Merangkum Semua Peristiwa
Indeks

Hasil Pilpres AS Akan Bayangi Pergerakan IHSG November 2024

Hasil Pilpres AS Akan Bayangi Pergerakan IHSG November 2024

Jakarta, Beritasatu.com – Indeks harga saham gabungan (IHSG) bergerak volatil sepanjang Oktober. Menurut data RTI Business, selama Oktober 2024, IHSG menguat 0.40% tetapi disertai net sell asing senilai Rp 6,52 triliun. Lantas bagaimana dengan pergerakannya pada November?

Ekonom keuangan dan praktisi pasar modal Hans Kwee mengatakan, pasar akan cenderung wait and see sembari menunggu hasil Pemilihan Presiden (pilpres) Amerika Serikat (AS) 2024 yang akan dilaksanakan pada Selasa (5/11/2024) mendatang. Menurut Hans, setiap calon presiden AS berpeluang membawa dampak yang berbeda bagi pergerakan pasar saham Indonesia.
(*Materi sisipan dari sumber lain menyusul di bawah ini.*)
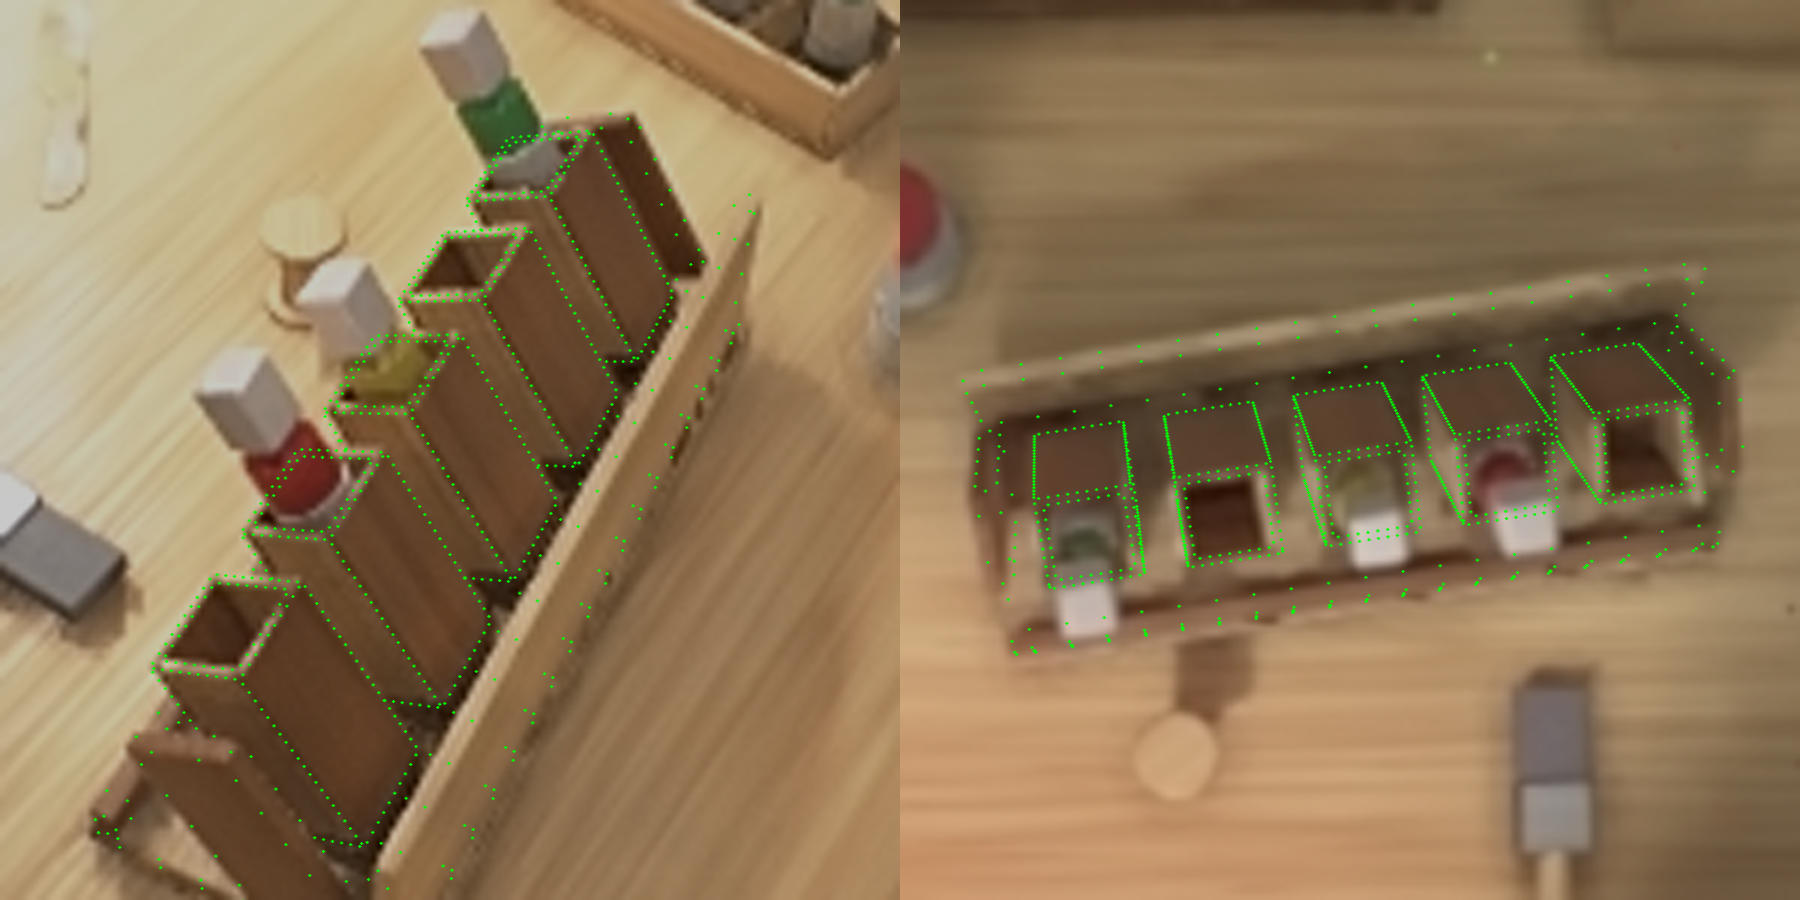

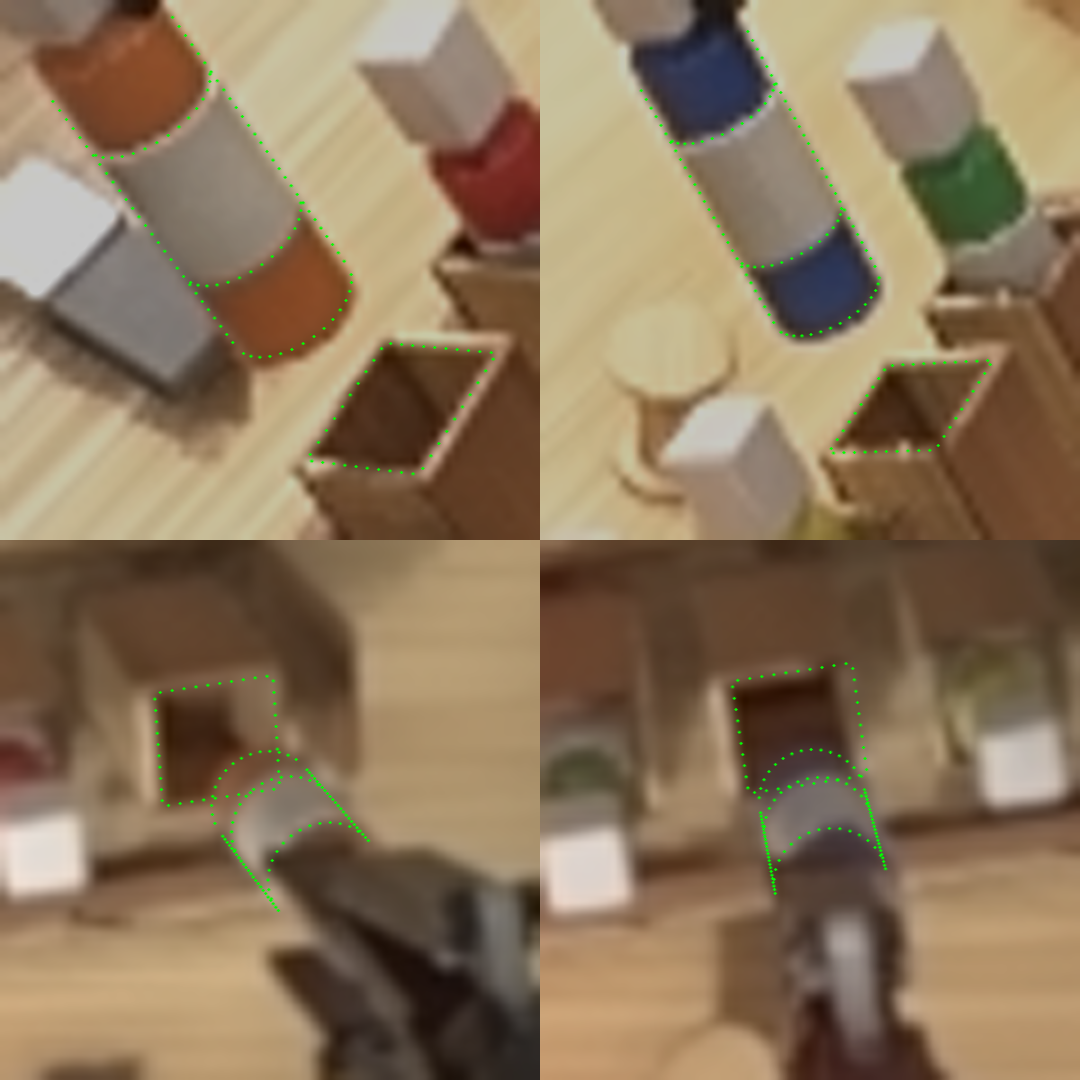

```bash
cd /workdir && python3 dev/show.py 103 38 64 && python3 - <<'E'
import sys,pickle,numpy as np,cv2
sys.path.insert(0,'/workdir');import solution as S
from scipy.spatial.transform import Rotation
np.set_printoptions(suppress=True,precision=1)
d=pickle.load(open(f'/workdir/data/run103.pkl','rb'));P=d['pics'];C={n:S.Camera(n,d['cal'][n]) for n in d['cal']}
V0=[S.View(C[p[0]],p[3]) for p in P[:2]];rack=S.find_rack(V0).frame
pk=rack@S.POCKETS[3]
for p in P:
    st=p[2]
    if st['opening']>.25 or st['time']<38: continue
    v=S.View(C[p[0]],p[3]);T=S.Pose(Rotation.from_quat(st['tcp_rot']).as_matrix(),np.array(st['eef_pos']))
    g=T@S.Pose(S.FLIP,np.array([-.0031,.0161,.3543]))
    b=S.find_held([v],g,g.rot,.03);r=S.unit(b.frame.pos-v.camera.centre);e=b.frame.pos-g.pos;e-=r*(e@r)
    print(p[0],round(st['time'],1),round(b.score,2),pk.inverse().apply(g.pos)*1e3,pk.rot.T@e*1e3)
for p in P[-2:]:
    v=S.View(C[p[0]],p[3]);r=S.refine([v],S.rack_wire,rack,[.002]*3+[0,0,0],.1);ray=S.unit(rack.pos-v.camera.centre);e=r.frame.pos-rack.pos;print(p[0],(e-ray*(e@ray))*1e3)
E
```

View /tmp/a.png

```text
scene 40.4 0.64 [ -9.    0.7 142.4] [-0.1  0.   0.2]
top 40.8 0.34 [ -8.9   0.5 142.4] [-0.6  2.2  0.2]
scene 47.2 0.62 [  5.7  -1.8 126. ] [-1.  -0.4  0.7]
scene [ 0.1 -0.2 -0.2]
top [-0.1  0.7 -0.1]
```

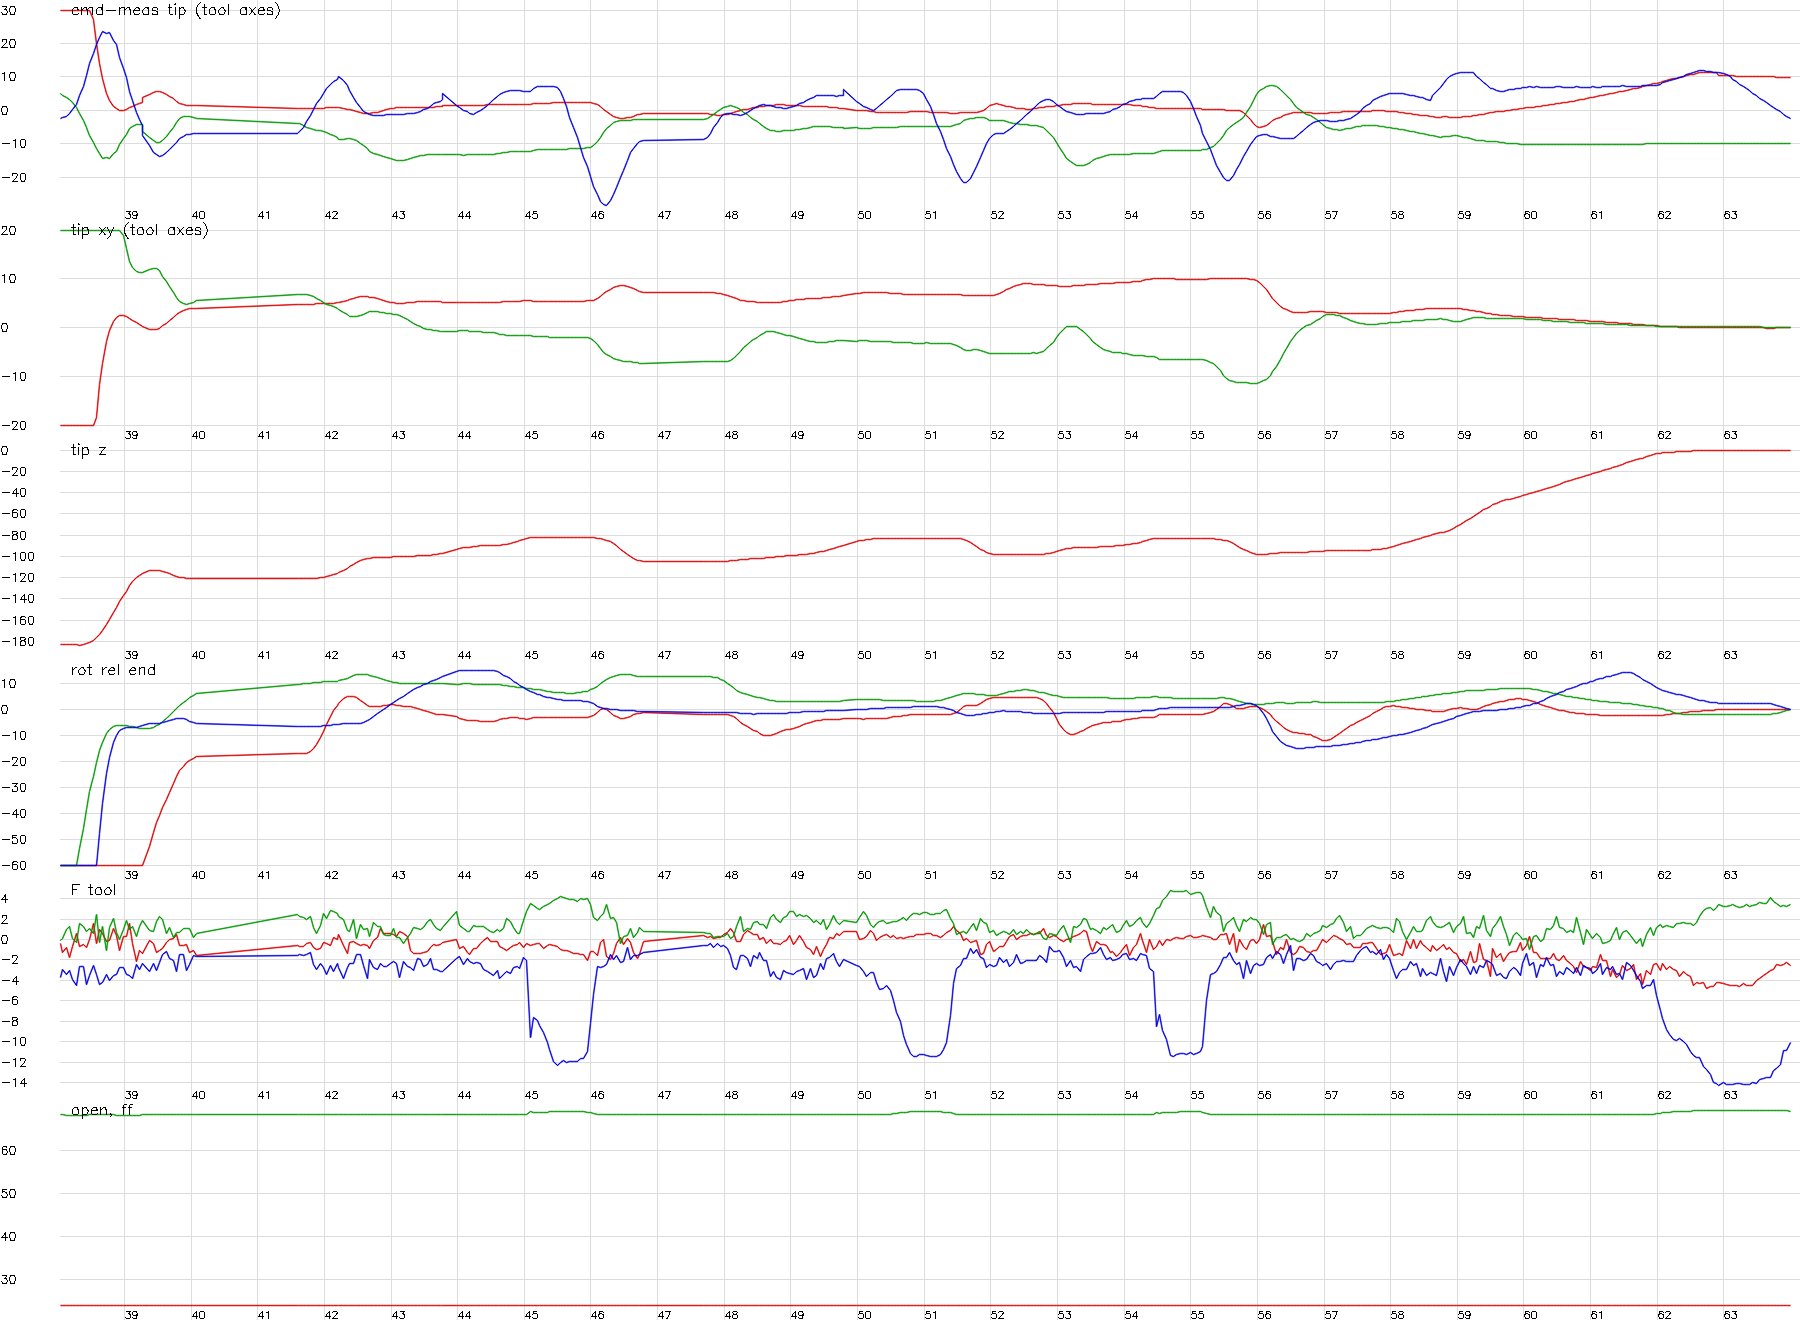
“Pasar saat ini menunggu agenda cukup penting, yakni pilpres AS. Berdasarkan survei, posisi pemenangnya selalu bergeser. Tahun ini hampir tidak bisa ditebak. Ada peluang Trump menang. Kalau hal ini terjadi, kemungkinan pasar modal (Indonesia) akan koreksi. Maka, pelaku pasar itu wait and see dan berhati-hati sekali,” ucap Hans kepada wartawan di Bursa Efek Indonesia, Kamis (31/10/2024).

Lebih lanjut, Hans mengatakan, saat ini pelaku pasar tengah mencermati peluang pemotongan suku bunga acuan AS oleh Federal Reserve. Pasar percaya diri bahwa The Fed akan menurunkan suku bunga pada FOMC Meeting pada November dengan besaran pemotongan yang tidak setinggi pemotongan pada September lalu.

Namun, pertanyaannya saat ini, yakni apakah pemotongan November akan dilanjutkan dengan pemotongan pada Desember atau tidak. Hal ini dapat dipengaruhi oleh hasil Pilpres AS 2024 nanti.

Lebih lanjut, Hans mengatakan, pelaku pasar global juga tengah mencermati sentimen pemberian stimulus oleh pemerintah Tiongkok kepada masyarakatnya. Sebelumnya, pada awal Oktober Pemerintah Tiongkok akan memberikan stimulus kepada masyarakatnya untuk mendorong daya beli sebagai upaya untuk menggerakan perekonomian.

“Ketika ada berita Tiongkok mau ngasih stimulus, investor cenderung rebalancing portfolio. Ketika pasar Tiongkok jelek, orang cenderung membeli ke emerging market. Berita terakhir, ternyata stimulus Tiongkok kurang, sehingga dananya keluar,” ucapnya.

Ia melanjutkan, Tiongkok menambah stimulusnya. Jadi, perkiraan mereka kalau stimulus 5% dari GDP, bisa bakal efektif.

“Namun, saat ini belum sampai. Kalau Tiongkok membaik terlalu cepat, itu jadi masalah bagi kita. Karena duit itu akan kembali lagi balik ke Tiongkok. Itu yang jadi masalah,” tambah Hans.

Secara umum, Hans menilai pasar dapat bergerak di teritori negatif jika suku bunga acuan The Fed jadi diturunkan. Hans optimistis bahwa hal tersebut dapat kembali terjadi pada November 2024.

“Secara umum harusnya pasar itu bisa bergerak rebound. Di era penurunan tingkat suku bunga, biasanya pasar saham itu akan rally sampai 65% naiknya setiap kali penurunan suku bunga. Nah yang biasanya sektor yang beruntung, yaitu sektor perbankan, kemudian kalau bunga memang turun, properti harusnya bergerak. Kalau properti bergerak dan industri turunannya juga bergerak semua,” pungkas Hans.